🤖 AI Summary
Conventional deep learning methods for Hamiltonian prediction face generalization bottlenecks due to high-dimensional atomic types, structural configurations, and Hamiltonians, compounded by error accumulation and spurious (“ghost”) states.
Method: We propose NextHAM—a physics-informed, end-to-end framework that constructs a zero-step Hamiltonian from DFT-initial charge density as a physically grounded input-output reference; employs a strictly E(3)-equivariant Transformer architecture; and introduces a joint real- and reciprocal-space optimized loss function. NextHAM explicitly models spin–orbit coupling.
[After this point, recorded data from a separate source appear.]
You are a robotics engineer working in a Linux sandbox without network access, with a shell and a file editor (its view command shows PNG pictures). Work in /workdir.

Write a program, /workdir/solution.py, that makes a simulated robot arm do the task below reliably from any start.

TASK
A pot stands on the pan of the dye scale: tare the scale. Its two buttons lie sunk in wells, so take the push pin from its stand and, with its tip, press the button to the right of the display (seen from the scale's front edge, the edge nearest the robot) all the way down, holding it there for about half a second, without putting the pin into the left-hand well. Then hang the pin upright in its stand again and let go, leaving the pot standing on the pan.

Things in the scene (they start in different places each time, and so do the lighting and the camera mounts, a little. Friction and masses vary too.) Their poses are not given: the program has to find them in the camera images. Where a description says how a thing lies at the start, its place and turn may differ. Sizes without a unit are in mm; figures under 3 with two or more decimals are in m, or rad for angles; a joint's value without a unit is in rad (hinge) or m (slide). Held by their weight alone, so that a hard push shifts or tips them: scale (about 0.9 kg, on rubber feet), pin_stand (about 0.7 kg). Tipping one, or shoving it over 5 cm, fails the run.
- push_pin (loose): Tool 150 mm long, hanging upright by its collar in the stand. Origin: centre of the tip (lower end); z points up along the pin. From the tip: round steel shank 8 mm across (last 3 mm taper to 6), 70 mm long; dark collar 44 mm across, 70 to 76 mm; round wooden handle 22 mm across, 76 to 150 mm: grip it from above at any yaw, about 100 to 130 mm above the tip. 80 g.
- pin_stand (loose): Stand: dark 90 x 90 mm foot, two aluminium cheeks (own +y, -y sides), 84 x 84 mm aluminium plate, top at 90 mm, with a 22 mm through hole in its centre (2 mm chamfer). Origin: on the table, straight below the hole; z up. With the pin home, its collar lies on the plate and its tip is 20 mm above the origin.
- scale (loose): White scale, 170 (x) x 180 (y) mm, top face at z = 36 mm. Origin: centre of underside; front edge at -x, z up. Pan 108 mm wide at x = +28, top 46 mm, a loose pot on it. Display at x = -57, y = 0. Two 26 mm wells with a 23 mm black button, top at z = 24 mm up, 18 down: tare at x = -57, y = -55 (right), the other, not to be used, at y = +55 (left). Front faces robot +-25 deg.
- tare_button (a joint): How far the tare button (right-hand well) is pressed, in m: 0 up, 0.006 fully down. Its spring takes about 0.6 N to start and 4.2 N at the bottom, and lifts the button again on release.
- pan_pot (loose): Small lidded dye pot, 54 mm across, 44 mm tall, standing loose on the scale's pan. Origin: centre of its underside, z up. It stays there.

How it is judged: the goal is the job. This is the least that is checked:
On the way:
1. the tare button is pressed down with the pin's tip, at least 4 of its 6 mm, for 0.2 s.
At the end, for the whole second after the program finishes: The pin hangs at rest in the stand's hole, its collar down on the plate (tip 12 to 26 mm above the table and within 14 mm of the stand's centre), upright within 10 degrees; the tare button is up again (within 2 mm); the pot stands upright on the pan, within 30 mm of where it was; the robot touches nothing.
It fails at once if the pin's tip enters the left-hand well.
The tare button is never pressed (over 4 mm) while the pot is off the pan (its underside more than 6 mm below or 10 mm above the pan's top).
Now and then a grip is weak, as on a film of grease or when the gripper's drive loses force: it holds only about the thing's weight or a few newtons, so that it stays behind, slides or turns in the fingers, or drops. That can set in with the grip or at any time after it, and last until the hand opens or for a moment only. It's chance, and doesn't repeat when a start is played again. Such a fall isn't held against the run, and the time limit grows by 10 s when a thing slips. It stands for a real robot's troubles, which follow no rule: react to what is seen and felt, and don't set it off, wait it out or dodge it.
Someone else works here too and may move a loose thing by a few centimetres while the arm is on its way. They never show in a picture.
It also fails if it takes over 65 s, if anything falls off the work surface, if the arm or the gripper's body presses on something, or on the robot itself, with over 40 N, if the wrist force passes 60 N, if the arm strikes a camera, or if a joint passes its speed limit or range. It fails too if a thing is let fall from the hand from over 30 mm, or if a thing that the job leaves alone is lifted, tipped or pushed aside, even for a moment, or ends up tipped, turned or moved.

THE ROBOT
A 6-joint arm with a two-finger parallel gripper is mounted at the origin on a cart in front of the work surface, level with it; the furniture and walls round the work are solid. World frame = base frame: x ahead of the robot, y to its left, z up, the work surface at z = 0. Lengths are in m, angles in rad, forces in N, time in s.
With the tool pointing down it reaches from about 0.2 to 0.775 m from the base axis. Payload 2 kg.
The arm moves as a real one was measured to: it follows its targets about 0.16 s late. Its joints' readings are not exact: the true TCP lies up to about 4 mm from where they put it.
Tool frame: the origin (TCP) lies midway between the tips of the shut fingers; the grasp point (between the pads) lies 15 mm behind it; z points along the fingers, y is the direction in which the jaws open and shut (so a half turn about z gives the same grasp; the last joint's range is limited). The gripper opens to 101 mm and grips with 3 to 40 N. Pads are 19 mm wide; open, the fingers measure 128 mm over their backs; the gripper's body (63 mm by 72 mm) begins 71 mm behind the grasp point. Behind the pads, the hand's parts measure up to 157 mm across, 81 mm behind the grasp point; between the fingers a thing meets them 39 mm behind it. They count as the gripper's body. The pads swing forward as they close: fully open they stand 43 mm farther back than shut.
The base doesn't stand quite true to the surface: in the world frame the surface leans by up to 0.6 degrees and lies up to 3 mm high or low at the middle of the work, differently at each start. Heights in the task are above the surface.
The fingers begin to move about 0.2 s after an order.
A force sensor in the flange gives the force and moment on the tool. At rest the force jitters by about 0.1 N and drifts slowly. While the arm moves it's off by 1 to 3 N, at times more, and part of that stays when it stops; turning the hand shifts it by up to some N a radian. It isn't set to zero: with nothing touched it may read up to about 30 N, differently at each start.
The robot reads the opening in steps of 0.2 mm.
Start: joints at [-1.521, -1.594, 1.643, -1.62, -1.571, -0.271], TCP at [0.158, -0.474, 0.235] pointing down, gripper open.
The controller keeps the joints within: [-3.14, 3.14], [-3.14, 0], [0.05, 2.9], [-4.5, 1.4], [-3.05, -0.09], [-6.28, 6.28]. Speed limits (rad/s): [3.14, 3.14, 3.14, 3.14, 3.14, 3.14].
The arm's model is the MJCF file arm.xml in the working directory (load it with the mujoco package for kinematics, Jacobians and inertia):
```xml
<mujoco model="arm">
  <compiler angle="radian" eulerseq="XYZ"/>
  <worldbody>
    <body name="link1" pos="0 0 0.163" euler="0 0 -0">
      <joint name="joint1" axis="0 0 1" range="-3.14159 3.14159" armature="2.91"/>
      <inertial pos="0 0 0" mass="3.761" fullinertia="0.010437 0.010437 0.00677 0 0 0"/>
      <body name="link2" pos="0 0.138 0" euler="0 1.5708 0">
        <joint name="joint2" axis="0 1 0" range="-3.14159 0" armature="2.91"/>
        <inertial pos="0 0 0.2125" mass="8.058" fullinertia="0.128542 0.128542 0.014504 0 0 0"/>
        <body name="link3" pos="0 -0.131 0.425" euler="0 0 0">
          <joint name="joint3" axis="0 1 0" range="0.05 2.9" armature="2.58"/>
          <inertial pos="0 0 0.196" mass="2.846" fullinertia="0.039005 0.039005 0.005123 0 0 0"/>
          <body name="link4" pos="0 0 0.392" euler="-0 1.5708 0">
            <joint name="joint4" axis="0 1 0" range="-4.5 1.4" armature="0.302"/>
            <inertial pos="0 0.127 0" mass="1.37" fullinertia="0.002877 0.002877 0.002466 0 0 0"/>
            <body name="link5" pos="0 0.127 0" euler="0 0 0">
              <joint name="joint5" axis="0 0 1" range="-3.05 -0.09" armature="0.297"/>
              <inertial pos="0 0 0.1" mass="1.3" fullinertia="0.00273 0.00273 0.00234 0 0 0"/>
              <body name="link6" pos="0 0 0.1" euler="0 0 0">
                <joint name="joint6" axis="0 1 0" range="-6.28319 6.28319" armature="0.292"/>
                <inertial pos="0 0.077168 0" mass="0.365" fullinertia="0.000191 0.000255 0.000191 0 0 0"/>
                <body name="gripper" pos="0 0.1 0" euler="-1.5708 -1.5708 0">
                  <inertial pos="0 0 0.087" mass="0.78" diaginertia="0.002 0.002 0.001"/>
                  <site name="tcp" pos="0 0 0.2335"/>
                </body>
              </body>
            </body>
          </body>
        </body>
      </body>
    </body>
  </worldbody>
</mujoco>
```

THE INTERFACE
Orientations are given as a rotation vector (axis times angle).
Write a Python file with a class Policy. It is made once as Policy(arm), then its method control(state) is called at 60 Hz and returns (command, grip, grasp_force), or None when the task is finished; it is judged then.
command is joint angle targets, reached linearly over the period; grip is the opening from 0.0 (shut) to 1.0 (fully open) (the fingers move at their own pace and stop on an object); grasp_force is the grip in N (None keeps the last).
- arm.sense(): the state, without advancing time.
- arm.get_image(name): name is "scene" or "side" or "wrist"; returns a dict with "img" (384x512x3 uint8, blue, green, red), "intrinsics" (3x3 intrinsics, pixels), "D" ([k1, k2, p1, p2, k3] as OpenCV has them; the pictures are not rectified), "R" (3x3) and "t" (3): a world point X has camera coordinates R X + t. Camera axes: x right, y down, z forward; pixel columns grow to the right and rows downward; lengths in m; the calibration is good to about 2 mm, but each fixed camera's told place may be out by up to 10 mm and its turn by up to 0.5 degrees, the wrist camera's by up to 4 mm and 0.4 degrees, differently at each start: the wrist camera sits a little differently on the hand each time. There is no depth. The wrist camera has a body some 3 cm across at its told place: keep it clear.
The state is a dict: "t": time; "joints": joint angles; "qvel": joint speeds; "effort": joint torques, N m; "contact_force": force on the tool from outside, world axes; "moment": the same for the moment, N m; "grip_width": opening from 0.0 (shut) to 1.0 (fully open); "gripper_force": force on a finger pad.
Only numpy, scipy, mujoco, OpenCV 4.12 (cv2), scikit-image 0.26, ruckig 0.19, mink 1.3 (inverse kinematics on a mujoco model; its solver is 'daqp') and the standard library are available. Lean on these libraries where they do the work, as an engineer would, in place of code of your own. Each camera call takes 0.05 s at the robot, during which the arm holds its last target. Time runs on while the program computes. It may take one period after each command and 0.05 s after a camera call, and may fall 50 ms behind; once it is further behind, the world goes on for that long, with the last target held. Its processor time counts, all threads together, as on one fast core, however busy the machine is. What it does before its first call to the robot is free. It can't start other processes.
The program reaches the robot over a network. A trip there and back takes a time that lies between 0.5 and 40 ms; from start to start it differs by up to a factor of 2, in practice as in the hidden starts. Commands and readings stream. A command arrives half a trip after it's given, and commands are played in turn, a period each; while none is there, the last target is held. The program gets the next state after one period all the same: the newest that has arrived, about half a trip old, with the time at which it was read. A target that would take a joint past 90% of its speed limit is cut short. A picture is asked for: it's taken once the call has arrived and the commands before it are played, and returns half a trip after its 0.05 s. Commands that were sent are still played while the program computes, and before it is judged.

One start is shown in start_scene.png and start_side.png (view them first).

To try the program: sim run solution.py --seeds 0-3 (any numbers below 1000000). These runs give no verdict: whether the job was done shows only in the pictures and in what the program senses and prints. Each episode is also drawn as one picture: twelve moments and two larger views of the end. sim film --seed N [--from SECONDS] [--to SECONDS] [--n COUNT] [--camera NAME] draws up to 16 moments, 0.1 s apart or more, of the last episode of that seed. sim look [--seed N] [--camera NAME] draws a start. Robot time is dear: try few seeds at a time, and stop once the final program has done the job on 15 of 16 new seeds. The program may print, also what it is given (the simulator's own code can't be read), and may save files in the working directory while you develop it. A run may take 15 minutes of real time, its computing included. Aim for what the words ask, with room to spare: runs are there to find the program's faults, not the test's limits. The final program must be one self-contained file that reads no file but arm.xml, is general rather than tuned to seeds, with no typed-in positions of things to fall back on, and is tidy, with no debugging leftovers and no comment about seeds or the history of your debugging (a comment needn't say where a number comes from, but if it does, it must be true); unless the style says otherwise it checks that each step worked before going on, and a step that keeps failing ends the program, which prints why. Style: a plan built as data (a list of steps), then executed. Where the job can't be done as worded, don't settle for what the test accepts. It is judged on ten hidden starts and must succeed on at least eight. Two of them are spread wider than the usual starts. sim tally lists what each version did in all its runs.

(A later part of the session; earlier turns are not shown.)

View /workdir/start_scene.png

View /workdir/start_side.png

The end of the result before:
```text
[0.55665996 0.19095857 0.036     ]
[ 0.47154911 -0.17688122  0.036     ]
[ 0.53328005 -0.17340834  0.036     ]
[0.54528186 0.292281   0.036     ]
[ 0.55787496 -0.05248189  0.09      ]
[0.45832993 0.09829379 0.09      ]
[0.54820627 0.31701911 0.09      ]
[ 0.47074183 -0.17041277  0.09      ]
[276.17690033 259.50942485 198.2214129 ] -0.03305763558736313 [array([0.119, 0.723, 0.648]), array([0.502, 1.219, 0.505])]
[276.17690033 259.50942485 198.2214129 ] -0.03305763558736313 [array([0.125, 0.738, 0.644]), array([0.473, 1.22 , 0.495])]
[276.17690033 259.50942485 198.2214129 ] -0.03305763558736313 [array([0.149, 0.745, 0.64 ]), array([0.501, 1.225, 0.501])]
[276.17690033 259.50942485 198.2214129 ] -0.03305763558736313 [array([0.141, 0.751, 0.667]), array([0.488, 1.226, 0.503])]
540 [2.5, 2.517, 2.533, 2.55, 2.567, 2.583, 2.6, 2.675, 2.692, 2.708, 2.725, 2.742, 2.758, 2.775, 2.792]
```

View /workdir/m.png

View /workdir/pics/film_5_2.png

Results: Evaluated on Materials-HAM-SOC—a large-scale dataset comprising 17,000 materials—NextHAM achieves superior accuracy and efficiency in Hamiltonian and band-structure prediction over state-of-the-art deep learning approaches. It delivers high generalizability and physical consistency, establishing a robust, universal framework for modeling material electronic structures.
📝 Abstract
Deep learning methods for electronic-structure Hamiltonian prediction has offered significant computational efficiency advantages over traditional DFT methods, yet the diversity of atomic types, structural patterns, and the high-dimensional complexity of Hamiltonians pose substantial challenges to the generalization performance. In this work, we contribute on both the methodology and dataset sides to advance universal deep learning paradigm for Hamiltonian prediction. On the method side, we propose NextHAM, a neural E(3)-symmetry and expressive correction method for efficient and generalizable materials electronic-structure Hamiltonian prediction. First, we introduce the zeroth-step Hamiltonians, which can be efficiently constructed by the initial charge density of DFT, as informative descriptors of neural regression model in the input level and initial estimates of the target Hamiltonian in the output level, so that the regression model directly predicts the correction terms to the target ground truths, thereby significantly simplifying the input-output mapping for learning. Second, we present a neural Transformer architecture with strict E(3)-Symmetry and high non-linear expressiveness for Hamiltonian prediction. Third, we propose a novel training objective to ensure the accuracy performance of Hamiltonians in both real space and reciprocal space, preventing error amplification and the occurrence of "ghost states" caused by the large condition number of the overlap matrix. On the dataset side, we curate a high-quality broad-coverage large benchmark, namely Materials-HAM-SOC, comprising 17,000 material structures spanning 68 elements from six rows of the periodic table and explicitly incorporating SOC effects. Experimental results on Materials-HAM-SOC demonstrate that NextHAM achieves excellent accuracy and efficiency in predicting Hamiltonians and band structures.